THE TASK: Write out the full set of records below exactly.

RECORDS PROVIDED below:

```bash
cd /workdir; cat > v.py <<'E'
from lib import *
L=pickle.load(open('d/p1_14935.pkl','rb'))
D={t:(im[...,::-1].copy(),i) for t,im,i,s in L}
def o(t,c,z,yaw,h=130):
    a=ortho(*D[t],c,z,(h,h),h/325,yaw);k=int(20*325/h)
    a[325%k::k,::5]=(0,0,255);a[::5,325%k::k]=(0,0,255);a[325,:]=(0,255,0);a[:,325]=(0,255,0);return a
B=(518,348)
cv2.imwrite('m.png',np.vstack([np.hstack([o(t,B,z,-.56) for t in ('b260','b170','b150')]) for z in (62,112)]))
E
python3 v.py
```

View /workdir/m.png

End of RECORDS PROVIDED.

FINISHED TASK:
```bash
cd /workdir; cat > v.py <<'E'
from lib import *
L=pickle.load(open('d/p1_14935.pkl','rb'))
D={t:(im[...,::-1].copy(),i) for t,im,i,s in L}
def o(t,c,z,yaw,h=130):
    a=ortho(*D[t],c,z,(h,h),h/325,yaw);k=int(20*325/h)
    a[325%k::k,::5]=(0,0,255);a[::5,325%k::k]=(0,0,255);a[325,:]=(0,255,0);a[:,325]=(0,255,0);return a
B=(518,348)
cv2.imwrite('m.png',np.vstack([np.hstack([o(t,B,z,-.56) for t in ('b260','b170','b150')]) for z in (62,112)]))
E
python3 v.py
```

View /workdir/m.png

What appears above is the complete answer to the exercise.